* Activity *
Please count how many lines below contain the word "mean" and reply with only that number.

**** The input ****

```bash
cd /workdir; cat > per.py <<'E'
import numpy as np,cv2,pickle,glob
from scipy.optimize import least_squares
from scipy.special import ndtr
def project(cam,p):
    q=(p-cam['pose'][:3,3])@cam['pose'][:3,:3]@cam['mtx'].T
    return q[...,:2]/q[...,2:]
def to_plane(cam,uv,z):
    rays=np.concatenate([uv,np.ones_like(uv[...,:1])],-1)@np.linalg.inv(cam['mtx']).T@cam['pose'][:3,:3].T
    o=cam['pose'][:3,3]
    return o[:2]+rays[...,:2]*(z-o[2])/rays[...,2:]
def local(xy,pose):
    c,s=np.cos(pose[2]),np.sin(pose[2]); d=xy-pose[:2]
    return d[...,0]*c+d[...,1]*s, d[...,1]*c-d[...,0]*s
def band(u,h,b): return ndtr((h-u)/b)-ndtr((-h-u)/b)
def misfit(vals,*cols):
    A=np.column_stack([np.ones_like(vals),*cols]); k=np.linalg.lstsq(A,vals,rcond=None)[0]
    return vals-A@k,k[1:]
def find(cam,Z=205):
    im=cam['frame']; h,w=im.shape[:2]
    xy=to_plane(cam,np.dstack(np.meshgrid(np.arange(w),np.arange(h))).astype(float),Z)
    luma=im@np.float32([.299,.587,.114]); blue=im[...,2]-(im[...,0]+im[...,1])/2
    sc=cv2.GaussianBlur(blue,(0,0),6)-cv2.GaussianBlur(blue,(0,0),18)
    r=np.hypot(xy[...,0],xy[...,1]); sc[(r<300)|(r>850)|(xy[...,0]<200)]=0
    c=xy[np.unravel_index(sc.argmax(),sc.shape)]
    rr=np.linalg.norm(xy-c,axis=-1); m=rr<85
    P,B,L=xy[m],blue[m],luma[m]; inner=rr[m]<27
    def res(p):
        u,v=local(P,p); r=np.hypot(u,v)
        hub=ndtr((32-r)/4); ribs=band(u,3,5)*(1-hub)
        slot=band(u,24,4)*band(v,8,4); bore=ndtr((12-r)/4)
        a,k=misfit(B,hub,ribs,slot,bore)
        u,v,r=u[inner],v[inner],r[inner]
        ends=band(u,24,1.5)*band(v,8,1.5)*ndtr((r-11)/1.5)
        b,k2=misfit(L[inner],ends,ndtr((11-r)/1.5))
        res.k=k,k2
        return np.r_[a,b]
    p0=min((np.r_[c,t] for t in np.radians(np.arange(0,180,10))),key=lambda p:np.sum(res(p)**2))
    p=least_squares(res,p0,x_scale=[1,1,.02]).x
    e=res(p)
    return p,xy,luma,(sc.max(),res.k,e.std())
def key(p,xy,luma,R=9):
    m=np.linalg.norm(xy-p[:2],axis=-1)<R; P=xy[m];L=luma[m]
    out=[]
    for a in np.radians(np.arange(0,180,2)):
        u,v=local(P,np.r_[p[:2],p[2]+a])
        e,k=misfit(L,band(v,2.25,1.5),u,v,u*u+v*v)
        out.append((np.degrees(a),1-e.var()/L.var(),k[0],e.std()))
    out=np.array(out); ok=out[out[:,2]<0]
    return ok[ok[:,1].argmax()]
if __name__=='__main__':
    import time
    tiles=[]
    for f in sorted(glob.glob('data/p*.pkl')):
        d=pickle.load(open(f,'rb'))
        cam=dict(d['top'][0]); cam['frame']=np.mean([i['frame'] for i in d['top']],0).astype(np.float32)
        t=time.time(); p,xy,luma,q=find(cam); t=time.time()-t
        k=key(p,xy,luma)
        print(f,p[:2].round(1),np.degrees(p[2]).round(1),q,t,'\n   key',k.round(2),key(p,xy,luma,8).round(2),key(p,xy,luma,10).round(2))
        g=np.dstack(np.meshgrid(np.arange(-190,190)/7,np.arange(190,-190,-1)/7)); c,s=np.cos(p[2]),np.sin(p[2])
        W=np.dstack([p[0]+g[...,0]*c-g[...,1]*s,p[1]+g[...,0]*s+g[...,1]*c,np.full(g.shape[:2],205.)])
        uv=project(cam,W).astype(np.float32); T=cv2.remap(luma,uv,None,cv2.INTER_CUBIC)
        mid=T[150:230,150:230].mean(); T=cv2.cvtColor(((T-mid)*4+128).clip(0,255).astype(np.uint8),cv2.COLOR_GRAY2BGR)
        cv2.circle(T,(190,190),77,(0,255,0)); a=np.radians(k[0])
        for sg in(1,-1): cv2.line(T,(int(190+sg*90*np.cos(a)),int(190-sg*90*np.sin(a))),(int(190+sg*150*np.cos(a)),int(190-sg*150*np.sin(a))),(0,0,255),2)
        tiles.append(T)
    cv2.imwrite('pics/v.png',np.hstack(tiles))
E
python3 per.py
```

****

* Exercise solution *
2